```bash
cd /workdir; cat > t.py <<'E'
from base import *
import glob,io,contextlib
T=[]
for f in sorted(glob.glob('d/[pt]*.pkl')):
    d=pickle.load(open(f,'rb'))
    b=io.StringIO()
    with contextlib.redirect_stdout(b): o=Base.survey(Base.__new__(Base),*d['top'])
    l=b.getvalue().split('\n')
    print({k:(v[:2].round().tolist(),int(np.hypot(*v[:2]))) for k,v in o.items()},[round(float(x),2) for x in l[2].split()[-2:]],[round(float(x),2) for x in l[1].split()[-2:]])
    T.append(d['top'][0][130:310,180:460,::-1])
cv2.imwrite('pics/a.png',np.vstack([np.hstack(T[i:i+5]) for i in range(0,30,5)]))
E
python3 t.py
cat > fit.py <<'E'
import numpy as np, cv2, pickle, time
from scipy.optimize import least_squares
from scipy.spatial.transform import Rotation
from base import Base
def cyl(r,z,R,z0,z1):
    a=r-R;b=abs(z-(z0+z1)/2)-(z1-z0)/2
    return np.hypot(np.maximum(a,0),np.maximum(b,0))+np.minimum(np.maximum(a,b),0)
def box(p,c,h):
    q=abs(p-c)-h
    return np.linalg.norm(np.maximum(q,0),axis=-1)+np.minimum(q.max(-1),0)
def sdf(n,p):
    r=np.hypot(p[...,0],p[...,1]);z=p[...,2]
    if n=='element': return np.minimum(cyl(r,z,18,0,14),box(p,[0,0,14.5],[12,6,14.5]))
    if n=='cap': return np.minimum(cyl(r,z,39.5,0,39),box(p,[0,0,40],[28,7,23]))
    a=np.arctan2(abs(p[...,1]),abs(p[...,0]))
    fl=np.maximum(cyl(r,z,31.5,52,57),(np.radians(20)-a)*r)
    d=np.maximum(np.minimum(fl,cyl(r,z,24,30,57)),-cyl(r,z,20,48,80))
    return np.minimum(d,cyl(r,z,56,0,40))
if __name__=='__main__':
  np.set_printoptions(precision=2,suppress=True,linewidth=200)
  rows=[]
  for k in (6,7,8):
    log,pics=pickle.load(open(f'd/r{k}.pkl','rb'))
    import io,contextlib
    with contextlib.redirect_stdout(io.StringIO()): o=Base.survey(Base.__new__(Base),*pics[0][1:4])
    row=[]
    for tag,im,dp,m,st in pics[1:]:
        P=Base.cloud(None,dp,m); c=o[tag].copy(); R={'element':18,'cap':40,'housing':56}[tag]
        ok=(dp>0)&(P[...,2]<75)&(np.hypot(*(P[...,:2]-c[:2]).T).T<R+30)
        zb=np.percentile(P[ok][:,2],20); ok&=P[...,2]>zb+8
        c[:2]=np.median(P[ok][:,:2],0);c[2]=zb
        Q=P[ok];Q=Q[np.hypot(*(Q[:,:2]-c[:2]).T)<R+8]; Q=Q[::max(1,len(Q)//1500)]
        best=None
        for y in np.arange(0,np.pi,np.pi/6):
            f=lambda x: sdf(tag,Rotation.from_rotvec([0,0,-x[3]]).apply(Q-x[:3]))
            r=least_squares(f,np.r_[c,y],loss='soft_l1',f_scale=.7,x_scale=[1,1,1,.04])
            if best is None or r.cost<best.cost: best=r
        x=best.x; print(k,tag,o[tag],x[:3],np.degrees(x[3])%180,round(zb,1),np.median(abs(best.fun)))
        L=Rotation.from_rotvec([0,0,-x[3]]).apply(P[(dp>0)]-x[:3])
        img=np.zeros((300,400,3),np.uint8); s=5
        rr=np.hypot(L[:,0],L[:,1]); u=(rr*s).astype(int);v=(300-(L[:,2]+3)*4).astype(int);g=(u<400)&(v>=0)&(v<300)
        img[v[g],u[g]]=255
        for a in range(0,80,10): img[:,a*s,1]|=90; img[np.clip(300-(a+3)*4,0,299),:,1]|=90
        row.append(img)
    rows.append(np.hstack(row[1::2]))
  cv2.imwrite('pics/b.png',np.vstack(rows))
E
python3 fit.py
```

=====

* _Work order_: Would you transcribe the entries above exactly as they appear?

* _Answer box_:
```bash
cd /workdir; cat > t.py <<'E'
from base import *
import glob,io,contextlib
T=[]
for f in sorted(glob.glob('d/[pt]*.pkl')):
    d=pickle.load(open(f,'rb'))
    b=io.StringIO()
    with contextlib.redirect_stdout(b): o=Base.survey(Base.__new__(Base),*d['top'])
    l=b.getvalue().split('\n')
    print({k:(v[:2].round().tolist(),int(np.hypot(*v[:2]))) for k,v in o.items()},[round(float(x),2) for x in l[2].split()[-2:]],[round(float(x),2) for x in l[1].split()[-2:]])
    T.append(d['top'][0][130:310,180:460,::-1])
cv2.imwrite('pics/a.png',np.vstack([np.hstack(T[i:i+5]) for i in range(0,30,5)]))
E
python3 t.py
cat > fit.py <<'E'
import numpy as np, cv2, pickle, time
from scipy.optimize import least_squares
from scipy.spatial.transform import Rotation
from base import Base
def cyl(r,z,R,z0,z1):
    a=r-R;b=abs(z-(z0+z1)/2)-(z1-z0)/2
    return np.hypot(np.maximum(a,0),np.maximum(b,0))+np.minimum(np.maximum(a,b),0)
def box(p,c,h):
    q=abs(p-c)-h
    return np.linalg.norm(np.maximum(q,0),axis=-1)+np.minimum(q.max(-1),0)
def sdf(n,p):
    r=np.hypot(p[...,0],p[...,1]);z=p[...,2]
    if n=='element': return np.minimum(cyl(r,z,18,0,14),box(p,[0,0,14.5],[12,6,14.5]))
    if n=='cap': return np.minimum(cyl(r,z,39.5,0,39),box(p,[0,0,40],[28,7,23]))
    a=np.arctan2(abs(p[...,1]),abs(p[...,0]))
    fl=np.maximum(cyl(r,z,31.5,52,57),(np.radians(20)-a)*r)
    d=np.maximum(np.minimum(fl,cyl(r,z,24,30,57)),-cyl(r,z,20,48,80))
    return np.minimum(d,cyl(r,z,56,0,40))
if __name__=='__main__':
  np.set_printoptions(precision=2,suppress=True,linewidth=200)
  rows=[]
  for k in (6,7,8):
    log,pics=pickle.load(open(f'd/r{k}.pkl','rb'))
    import io,contextlib
    with contextlib.redirect_stdout(io.StringIO()): o=Base.survey(Base.__new__(Base),*pics[0][1:4])
    row=[]
    for tag,im,dp,m,st in pics[1:]:
        P=Base.cloud(None,dp,m); c=o[tag].copy(); R={'element':18,'cap':40,'housing':56}[tag]
        ok=(dp>0)&(P[...,2]<75)&(np.hypot(*(P[...,:2]-c[:2]).T).T<R+30)
        zb=np.percentile(P[ok][:,2],20); ok&=P[...,2]>zb+8
        c[:2]=np.median(P[ok][:,:2],0);c[2]=zb
        Q=P[ok];Q=Q[np.hypot(*(Q[:,:2]-c[:2]).T)<R+8]; Q=Q[::max(1,len(Q)//1500)]
        best=None
        for y in np.arange(0,np.pi,np.pi/6):
            f=lambda x: sdf(tag,Rotation.from_rotvec([0,0,-x[3]]).apply(Q-x[:3]))
            r=least_squares(f,np.r_[c,y],loss='soft_l1',f_scale=.7,x_scale=[1,1,1,.04])
            if best is None or r.cost<best.cost: best=r
        x=best.x; print(k,tag,o[tag],x[:3],np.degrees(x[3])%180,round(zb,1),np.median(abs(best.fun)))
        L=Rotation.from_rotvec([0,0,-x[3]]).apply(P[(dp>0)]-x[:3])
        img=np.zeros((300,400,3),np.uint8); s=5
        rr=np.hypot(L[:,0],L[:,1]); u=(rr*s).astype(int);v=(300-(L[:,2]+3)*4).astype(int);g=(u<400)&(v>=0)&(v<300)
        img[v[g],u[g]]=255
        for a in range(0,80,10): img[:,a*s,1]|=90; img[np.clip(300-(a+3)*4,0,299),:,1]|=90
        row.append(img)
    rows.append(np.hstack(row[1::2]))
  cv2.imwrite('pics/b.png',np.vstack(rows))
E
python3 fit.py
```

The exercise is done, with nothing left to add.